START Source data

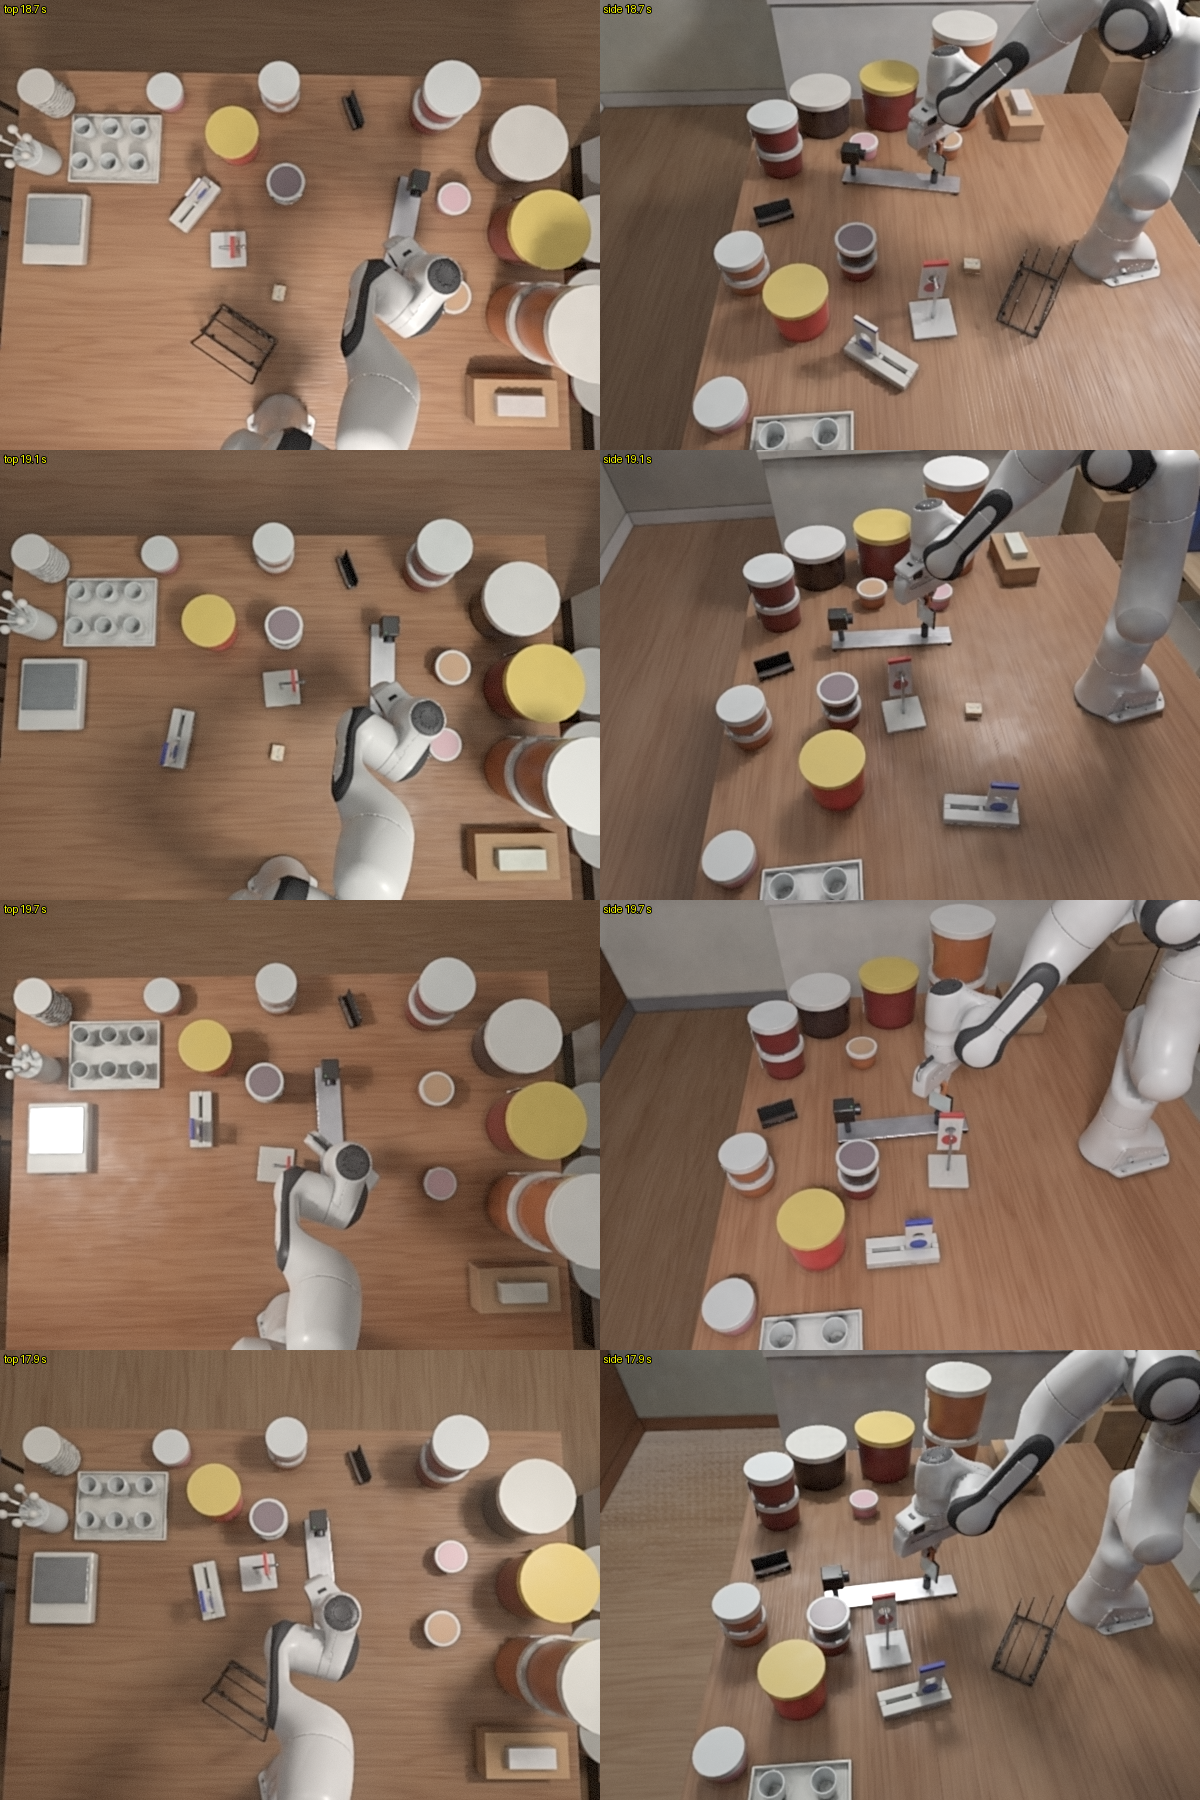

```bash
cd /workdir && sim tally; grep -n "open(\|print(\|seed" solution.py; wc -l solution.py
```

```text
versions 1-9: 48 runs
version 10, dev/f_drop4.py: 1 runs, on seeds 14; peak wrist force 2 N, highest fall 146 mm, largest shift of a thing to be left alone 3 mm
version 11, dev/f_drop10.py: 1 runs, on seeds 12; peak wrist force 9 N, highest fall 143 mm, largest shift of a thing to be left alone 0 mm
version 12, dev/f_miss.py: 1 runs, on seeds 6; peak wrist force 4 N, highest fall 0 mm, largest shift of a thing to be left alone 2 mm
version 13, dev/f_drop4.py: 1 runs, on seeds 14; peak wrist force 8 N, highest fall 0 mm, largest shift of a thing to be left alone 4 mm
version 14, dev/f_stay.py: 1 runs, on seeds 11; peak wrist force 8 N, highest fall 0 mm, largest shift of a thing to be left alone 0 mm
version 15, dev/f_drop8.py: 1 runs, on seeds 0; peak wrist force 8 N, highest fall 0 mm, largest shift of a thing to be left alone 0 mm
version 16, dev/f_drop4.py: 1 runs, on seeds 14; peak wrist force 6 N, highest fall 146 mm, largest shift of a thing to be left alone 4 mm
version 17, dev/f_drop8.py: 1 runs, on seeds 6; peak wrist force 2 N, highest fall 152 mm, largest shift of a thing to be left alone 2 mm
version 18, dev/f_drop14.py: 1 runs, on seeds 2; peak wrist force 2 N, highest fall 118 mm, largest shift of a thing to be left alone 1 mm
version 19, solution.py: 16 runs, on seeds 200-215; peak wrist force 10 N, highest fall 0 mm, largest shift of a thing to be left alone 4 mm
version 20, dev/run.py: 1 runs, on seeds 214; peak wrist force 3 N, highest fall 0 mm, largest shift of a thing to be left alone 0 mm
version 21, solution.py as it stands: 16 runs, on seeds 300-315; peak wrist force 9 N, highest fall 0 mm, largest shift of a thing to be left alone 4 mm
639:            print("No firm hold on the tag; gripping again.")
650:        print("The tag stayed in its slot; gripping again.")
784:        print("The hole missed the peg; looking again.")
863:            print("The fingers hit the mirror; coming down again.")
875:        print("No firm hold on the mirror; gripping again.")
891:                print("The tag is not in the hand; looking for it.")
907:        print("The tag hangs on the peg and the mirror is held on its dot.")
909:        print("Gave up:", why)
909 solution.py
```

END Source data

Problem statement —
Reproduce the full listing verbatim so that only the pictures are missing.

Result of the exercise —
```bash
cd /workdir && sim tally; grep -n "open(\|print(\|seed" solution.py; wc -l solution.py
```

```text
versions 1-9: 48 runs
version 10, dev/f_drop4.py: 1 runs, on seeds 14; peak wrist force 2 N, highest fall 146 mm, largest shift of a thing to be left alone 3 mm
version 11, dev/f_drop10.py: 1 runs, on seeds 12; peak wrist force 9 N, highest fall 143 mm, largest shift of a thing to be left alone 0 mm
version 12, dev/f_miss.py: 1 runs, on seeds 6; peak wrist force 4 N, highest fall 0 mm, largest shift of a thing to be left alone 2 mm
version 13, dev/f_drop4.py: 1 runs, on seeds 14; peak wrist force 8 N, highest fall 0 mm, largest shift of a thing to be left alone 4 mm
version 14, dev/f_stay.py: 1 runs, on seeds 11; peak wrist force 8 N, highest fall 0 mm, largest shift of a thing to be left alone 0 mm
version 15, dev/f_drop8.py: 1 runs, on seeds 0; peak wrist force 8 N, highest fall 0 mm, largest shift of a thing to be left alone 0 mm
version 16, dev/f_drop4.py: 1 runs, on seeds 14; peak wrist force 6 N, highest fall 146 mm, largest shift of a thing to be left alone 4 mm
version 17, dev/f_drop8.py: 1 runs, on seeds 6; peak wrist force 2 N, highest fall 152 mm, largest shift of a thing to be left alone 2 mm
version 18, dev/f_drop14.py: 1 runs, on seeds 2; peak wrist force 2 N, highest fall 118 mm, largest shift of a thing to be left alone 1 mm
version 19, solution.py: 16 runs, on seeds 200-215; peak wrist force 10 N, highest fall 0 mm, largest shift of a thing to be left alone 4 mm
version 20, dev/run.py: 1 runs, on seeds 214; peak wrist force 3 N, highest fall 0 mm, largest shift of a thing to be left alone 0 mm
version 21, solution.py as it stands: 16 runs, on seeds 300-315; peak wrist force 9 N, highest fall 0 mm, largest shift of a thing to be left alone 4 mm
639:            print("No firm hold on the tag; gripping again.")
650:        print("The tag stayed in its slot; gripping again.")
784:        print("The hole missed the peg; looking again.")
863:            print("The fingers hit the mirror; coming down again.")
875:        print("No firm hold on the mirror; gripping again.")
891:                print("The tag is not in the hand; looking for it.")
907:        print("The tag hangs on the peg and the mirror is held on its dot.")
909:        print("Gave up:", why)
909 solution.py
```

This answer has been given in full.